Thursday, June 26, 2014

Fear Won't Hold Me Back!

Fear....

Fear is a demon that lives within.  It is a straightjacket tied too tightly.  It is the one thing that prevents us from living a full life.

Those of you who follow this blog or know me personally understand I've had it rough over the last few months.  My life has turned & flipped & spun and ended up so at times I could hardly recognize it. I have lost many relationships and the ones I still have are mostly changed.  But this was all good.
I have left what has been my spiritual family for years and joined a new one.  I have a different faith designation, although my beliefs are the same. I have begun giving lectures and have been asked to teach. And this is also good.

Fear is what held me back from these changes.  I admit that.  I let fear of losing people from my life and fear of just being lost hold me back. One day, for whatever reason, I took that step anyway. I am pleased with the results.  I admit I'm still dealing with the  repercussions which seem to never stop rippling, but it is becoming easier with each passing day.  Seeing several people near & dear to my heart struggling to overcome their fears has made it easier for me as well. We have joined together to deal with our fears together! This support is what really helps you to get through the dark nights.

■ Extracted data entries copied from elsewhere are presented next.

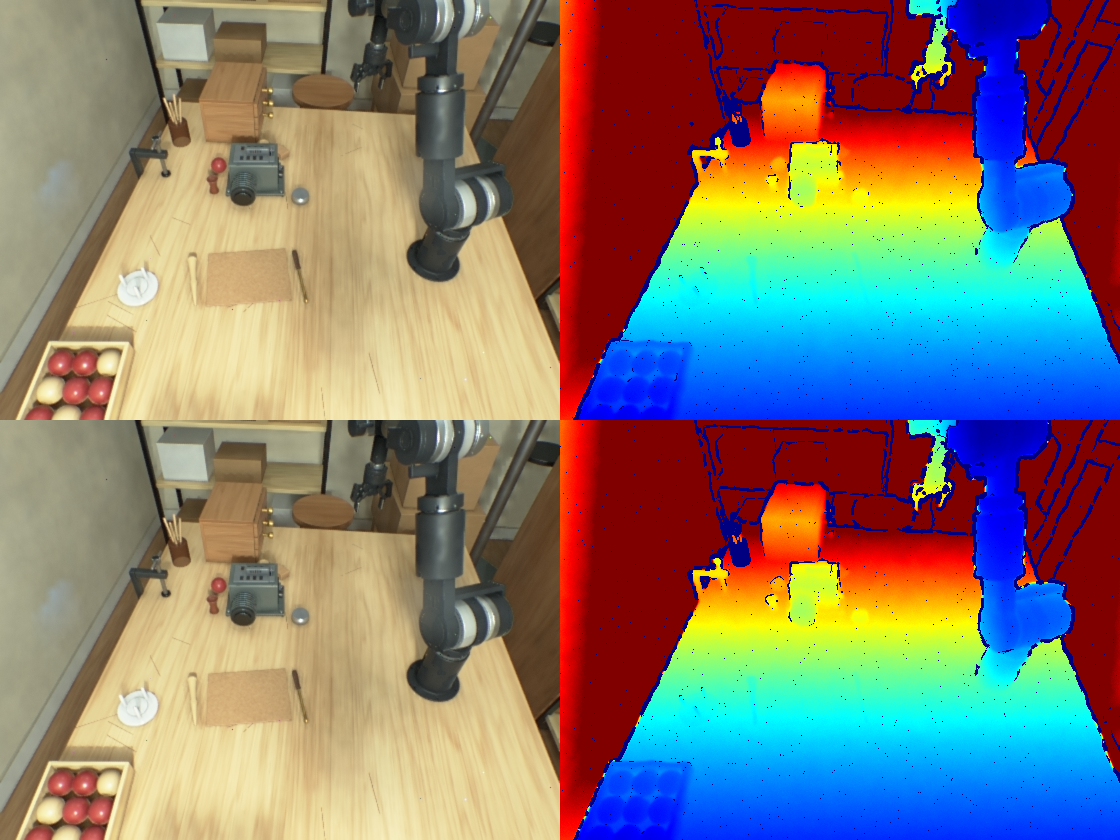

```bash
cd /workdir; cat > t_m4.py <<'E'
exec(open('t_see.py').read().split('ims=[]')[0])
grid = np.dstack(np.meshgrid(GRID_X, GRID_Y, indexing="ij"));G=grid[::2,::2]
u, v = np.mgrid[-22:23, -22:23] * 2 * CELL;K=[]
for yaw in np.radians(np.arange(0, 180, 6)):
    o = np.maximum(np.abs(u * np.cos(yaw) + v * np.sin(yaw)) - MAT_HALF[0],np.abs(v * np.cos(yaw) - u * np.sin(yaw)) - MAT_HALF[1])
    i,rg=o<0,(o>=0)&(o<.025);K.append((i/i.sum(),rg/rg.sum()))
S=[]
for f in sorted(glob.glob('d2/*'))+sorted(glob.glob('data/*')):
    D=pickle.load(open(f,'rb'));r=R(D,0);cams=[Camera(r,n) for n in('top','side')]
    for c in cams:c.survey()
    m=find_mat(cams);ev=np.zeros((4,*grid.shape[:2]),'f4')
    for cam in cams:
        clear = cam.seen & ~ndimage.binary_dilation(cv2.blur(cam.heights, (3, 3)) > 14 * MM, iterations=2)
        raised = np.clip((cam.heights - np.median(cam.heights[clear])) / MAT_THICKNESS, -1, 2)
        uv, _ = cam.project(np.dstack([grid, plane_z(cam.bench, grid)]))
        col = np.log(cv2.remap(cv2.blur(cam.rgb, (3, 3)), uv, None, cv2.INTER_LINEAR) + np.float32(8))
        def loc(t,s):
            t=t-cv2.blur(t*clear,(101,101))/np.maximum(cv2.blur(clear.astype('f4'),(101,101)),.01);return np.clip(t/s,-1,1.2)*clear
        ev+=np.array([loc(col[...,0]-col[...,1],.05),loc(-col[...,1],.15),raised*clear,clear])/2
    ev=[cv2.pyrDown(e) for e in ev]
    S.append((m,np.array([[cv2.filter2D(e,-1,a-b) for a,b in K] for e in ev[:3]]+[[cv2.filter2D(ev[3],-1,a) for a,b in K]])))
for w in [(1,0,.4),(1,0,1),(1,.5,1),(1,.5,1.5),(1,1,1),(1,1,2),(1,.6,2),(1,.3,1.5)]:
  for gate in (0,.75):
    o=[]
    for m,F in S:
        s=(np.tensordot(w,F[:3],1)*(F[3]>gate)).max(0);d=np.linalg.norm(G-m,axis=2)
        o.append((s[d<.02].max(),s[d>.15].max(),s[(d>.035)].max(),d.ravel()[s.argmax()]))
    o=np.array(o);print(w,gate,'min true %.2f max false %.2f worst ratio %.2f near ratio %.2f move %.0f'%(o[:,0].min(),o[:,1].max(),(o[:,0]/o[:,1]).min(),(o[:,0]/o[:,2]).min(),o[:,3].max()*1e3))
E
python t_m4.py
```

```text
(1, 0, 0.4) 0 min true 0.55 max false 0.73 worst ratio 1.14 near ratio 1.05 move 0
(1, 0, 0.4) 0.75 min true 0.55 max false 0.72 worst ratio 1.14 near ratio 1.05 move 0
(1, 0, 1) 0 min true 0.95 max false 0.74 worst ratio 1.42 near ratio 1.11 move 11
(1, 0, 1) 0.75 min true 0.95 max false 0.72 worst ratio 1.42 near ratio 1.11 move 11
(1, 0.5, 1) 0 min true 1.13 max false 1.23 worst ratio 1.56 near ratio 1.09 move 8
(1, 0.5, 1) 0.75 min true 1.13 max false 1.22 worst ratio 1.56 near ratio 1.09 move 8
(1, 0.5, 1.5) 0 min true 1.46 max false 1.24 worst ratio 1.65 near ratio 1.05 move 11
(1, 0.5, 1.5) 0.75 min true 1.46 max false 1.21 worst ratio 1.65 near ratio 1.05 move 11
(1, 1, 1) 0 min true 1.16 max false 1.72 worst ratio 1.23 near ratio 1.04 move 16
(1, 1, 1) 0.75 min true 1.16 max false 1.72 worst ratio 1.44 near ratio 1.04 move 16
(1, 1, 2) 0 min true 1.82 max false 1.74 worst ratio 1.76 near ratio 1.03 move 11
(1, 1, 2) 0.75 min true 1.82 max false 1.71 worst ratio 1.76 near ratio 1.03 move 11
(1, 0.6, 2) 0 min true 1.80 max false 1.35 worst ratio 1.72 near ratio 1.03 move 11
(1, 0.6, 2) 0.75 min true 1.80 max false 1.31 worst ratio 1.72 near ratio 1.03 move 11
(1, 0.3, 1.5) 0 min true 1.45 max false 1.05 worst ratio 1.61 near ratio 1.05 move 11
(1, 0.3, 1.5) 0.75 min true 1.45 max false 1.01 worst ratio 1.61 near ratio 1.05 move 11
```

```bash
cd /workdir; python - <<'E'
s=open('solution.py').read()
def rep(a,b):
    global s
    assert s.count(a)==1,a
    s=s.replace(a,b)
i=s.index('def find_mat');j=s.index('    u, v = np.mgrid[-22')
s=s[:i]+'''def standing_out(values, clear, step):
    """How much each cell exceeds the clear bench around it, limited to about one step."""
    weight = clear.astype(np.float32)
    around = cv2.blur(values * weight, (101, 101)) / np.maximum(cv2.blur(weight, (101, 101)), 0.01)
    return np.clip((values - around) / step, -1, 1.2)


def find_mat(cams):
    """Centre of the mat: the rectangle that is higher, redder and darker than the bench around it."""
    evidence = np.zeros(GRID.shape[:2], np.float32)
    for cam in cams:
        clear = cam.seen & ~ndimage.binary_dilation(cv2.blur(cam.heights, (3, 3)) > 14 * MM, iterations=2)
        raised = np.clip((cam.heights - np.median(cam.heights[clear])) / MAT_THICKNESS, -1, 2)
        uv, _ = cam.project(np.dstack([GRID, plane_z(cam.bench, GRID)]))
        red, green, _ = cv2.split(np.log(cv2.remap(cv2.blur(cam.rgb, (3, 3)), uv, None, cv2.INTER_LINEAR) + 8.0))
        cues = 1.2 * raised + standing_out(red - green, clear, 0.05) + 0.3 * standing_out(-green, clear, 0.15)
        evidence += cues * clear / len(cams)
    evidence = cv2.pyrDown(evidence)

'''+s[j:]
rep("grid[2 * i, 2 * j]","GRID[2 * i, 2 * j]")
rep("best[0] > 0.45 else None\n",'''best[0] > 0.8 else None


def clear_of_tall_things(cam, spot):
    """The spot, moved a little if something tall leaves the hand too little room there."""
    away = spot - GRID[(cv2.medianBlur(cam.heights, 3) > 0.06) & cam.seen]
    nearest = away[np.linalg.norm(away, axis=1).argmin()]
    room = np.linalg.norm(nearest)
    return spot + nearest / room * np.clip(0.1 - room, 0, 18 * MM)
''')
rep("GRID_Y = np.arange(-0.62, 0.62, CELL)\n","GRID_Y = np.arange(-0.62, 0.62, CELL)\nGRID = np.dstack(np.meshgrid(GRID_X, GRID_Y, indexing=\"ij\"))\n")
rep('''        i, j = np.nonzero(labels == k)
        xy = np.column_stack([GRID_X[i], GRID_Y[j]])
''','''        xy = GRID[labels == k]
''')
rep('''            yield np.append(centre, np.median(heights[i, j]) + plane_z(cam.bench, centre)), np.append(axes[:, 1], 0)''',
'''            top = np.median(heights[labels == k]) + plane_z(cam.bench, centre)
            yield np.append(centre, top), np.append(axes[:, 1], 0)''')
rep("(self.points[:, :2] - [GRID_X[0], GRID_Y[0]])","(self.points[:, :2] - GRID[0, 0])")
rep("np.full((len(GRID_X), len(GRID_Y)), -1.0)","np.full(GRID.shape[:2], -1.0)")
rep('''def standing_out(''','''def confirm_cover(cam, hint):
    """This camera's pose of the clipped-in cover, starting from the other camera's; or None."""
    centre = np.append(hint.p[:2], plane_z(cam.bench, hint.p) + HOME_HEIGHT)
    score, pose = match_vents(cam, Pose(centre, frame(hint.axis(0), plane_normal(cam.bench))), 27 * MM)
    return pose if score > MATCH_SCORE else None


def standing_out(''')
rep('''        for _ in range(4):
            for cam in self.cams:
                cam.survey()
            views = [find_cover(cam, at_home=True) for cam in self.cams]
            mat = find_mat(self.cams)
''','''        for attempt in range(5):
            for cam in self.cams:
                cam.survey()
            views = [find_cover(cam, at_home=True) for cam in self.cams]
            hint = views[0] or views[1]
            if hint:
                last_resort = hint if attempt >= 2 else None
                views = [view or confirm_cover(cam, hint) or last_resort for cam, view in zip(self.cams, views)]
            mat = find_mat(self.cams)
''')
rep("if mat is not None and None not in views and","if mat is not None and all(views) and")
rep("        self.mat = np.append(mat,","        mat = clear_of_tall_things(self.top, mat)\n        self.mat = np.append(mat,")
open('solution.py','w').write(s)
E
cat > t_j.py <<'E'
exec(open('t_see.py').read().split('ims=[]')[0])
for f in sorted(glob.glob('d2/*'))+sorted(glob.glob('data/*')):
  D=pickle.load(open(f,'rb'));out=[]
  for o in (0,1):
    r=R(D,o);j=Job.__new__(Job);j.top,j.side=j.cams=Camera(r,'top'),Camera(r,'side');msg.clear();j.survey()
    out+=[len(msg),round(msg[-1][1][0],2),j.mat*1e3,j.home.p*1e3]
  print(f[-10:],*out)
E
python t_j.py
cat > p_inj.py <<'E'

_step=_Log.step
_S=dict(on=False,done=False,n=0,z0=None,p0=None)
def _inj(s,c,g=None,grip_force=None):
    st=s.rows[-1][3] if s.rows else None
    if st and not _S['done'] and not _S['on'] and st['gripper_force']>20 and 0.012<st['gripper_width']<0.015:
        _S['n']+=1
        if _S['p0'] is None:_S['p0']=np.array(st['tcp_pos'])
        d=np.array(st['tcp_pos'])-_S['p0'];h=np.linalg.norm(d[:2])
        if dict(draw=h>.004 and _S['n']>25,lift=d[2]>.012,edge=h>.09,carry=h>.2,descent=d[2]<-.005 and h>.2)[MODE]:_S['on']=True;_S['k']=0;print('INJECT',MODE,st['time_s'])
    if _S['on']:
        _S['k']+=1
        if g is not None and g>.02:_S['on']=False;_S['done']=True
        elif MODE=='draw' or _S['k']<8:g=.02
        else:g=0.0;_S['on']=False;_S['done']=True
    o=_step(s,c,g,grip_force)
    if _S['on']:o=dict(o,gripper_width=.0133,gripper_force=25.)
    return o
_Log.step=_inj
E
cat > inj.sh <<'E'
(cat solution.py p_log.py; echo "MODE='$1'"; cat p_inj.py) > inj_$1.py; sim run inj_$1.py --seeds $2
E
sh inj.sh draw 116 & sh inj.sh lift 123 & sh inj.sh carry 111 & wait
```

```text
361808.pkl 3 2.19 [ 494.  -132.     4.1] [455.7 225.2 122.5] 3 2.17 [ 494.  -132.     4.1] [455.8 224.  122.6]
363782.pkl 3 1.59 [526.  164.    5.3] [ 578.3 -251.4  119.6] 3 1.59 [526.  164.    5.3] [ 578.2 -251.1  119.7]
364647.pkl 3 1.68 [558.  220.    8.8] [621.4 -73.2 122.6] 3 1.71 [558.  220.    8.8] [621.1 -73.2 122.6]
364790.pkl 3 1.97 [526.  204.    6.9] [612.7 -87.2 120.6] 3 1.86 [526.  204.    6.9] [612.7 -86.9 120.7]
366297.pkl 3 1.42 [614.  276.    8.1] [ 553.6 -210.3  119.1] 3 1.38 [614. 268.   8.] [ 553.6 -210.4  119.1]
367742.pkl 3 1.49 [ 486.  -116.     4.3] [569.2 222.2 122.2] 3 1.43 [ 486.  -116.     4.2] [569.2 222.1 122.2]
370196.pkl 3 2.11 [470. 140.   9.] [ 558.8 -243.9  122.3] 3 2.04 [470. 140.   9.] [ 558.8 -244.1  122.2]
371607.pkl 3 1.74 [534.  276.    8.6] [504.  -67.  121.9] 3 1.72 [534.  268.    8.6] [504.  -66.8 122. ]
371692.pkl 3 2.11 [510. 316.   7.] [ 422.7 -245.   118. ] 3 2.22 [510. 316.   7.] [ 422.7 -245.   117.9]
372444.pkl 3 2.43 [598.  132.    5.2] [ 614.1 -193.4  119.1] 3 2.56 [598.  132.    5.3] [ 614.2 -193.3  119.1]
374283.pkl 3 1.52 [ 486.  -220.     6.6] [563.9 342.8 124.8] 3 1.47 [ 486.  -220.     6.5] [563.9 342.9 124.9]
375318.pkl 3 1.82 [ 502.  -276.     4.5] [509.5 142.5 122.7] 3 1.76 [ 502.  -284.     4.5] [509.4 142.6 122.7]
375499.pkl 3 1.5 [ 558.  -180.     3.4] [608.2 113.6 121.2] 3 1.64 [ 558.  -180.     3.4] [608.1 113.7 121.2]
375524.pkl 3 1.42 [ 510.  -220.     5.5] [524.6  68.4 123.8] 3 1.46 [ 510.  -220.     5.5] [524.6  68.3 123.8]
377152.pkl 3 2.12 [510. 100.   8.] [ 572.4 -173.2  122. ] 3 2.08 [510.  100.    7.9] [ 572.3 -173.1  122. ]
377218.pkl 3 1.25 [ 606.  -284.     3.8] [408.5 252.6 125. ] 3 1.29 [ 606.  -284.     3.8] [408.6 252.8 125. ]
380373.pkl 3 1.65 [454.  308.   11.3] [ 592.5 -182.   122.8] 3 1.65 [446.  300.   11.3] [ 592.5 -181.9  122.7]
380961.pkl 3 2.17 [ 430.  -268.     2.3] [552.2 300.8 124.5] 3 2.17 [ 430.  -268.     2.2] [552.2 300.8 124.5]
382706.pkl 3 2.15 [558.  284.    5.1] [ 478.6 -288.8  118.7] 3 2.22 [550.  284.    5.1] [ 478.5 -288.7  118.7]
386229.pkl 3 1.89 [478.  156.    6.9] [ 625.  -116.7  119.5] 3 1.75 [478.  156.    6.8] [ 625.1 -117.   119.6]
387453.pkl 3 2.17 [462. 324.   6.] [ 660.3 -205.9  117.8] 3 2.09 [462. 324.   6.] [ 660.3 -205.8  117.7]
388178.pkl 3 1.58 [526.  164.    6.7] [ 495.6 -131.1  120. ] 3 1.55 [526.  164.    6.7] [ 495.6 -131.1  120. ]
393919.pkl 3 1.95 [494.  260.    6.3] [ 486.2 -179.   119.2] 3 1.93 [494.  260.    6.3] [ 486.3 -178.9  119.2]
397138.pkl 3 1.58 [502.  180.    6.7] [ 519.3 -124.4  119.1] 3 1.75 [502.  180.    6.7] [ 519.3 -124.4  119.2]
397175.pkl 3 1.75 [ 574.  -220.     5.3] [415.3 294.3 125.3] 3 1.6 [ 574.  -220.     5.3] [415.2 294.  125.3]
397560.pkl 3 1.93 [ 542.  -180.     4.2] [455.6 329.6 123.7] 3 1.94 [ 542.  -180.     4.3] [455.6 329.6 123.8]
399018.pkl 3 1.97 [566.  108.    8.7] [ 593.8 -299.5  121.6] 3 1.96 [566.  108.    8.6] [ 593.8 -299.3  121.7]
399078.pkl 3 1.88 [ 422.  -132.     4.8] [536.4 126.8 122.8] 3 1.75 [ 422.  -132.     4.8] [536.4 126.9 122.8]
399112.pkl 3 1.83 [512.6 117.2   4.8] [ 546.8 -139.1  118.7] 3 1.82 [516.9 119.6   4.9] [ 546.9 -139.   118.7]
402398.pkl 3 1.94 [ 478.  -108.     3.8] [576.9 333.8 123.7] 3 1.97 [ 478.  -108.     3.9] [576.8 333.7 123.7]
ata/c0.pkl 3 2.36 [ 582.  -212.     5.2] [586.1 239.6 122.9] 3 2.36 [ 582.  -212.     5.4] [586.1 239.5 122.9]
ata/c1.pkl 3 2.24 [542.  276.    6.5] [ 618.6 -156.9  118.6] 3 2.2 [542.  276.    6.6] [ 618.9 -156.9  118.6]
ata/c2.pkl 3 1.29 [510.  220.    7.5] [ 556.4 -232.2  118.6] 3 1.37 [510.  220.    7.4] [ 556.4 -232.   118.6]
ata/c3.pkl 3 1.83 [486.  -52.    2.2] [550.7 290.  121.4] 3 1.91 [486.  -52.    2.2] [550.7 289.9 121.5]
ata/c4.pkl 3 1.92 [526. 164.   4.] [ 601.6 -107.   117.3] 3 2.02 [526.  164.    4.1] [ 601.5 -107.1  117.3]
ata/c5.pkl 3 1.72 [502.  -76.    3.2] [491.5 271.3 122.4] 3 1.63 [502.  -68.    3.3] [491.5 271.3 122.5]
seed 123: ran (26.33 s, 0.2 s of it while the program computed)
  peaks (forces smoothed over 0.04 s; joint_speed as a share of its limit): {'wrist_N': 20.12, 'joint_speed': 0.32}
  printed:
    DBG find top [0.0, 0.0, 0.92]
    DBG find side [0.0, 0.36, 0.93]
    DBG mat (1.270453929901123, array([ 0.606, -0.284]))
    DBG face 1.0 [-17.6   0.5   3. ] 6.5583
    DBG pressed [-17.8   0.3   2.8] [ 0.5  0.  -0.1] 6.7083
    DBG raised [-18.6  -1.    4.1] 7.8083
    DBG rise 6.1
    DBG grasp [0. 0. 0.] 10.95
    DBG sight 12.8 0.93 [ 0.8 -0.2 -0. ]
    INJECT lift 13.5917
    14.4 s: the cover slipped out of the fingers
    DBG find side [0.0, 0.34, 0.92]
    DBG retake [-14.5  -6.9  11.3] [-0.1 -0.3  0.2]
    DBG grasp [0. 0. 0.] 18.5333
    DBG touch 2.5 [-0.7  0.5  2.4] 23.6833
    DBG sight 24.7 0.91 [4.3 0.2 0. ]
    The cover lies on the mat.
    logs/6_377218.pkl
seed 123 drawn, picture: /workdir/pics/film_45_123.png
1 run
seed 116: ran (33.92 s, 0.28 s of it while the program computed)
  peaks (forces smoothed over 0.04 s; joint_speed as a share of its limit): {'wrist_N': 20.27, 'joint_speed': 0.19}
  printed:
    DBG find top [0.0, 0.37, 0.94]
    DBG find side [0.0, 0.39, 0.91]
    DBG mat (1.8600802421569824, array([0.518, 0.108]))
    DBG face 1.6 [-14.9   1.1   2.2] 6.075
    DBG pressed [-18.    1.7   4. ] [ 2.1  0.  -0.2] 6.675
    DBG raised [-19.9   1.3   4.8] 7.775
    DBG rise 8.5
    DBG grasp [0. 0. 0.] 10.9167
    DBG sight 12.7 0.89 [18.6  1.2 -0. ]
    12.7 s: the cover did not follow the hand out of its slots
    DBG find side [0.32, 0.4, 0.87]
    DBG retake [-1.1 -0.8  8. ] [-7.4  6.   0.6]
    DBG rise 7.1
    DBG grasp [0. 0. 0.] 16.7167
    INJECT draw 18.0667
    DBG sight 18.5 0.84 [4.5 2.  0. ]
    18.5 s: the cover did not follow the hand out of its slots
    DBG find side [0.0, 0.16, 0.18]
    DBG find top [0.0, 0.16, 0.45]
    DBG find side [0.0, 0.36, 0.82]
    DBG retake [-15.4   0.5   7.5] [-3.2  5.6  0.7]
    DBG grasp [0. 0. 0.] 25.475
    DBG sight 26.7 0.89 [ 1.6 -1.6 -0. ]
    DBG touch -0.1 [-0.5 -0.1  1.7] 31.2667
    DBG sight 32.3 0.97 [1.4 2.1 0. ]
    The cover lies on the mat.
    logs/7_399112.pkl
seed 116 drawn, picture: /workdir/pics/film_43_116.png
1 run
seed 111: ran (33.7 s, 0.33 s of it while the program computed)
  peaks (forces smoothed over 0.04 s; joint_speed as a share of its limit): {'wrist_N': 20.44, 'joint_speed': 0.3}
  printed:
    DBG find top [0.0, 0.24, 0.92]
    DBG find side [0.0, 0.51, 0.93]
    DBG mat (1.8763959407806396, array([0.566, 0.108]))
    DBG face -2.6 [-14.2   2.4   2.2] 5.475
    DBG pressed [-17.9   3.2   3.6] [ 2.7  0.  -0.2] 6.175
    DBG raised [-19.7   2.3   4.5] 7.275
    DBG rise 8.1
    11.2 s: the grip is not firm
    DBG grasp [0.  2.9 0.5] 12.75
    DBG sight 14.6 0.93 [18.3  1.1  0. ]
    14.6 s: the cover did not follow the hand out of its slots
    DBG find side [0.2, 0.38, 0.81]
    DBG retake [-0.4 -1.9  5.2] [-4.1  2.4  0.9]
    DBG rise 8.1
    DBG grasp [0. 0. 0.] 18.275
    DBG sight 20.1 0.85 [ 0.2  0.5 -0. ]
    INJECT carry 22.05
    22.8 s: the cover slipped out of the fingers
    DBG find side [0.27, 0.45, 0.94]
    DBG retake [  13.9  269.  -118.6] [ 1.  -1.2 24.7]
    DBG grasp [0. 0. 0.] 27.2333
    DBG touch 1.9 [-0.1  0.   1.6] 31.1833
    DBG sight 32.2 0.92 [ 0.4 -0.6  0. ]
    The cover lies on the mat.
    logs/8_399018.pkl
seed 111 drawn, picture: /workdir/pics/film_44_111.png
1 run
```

While all this is going on, a book popped up. I recently joined a couple book clubs at my library and one of them is for YA books that are really more adult.  This month was The Scorpio Races by Maggie Steifvater.  It's an interesting book, basically about a young woman overcoming her fear, a fear with a very good purpose!  Imagine living on an island where vicious horses come literally out of the sea.  When I say vicious, I mean that people who try to ride them sometimes end up dead, and you do NOT want to run across one out in the open during a stormy night!

Now why am I mentioning this book?  It came at a time I was working through dealing with fears.  This young woman has to overcome  incredible fear and ride in the race with these horses that come storming from the sea.  It is the only way to save her home & provide for her family.  It is rare that I get caught up in a book like this, especially a YA book, but this was a great exception.  You are pulled in and actually live through her fears as well as the other main character, a young man who has tamed one of these horses, but has his entire life riding on the outcome of this race.  I do highly recommend reading it yourself.

I admit, this book wasn't something that changed my life, but it came at the perfect time and gave me another perspective on fear.  It made me think....  Granted, this is only a book, but here are two young people who are stepping forward into not just fears, but terrors because they know they have no other choice.  It made my own problems seem somewhat less scary.  It makes you think about the fact that plenty of real-life people are dealing with things far worse than I was.  And so, I took that first step.  I keep on taking steps.  What will be, will be. I can't control other people's reactions. I can only control my own.

Now, I am on a journey of moving past those things that have held me back for so long.  It feels amazing!  I never know what the day will bring, so each moment is an adventure!  Go out & find your own adventure.  There are plenty to go around.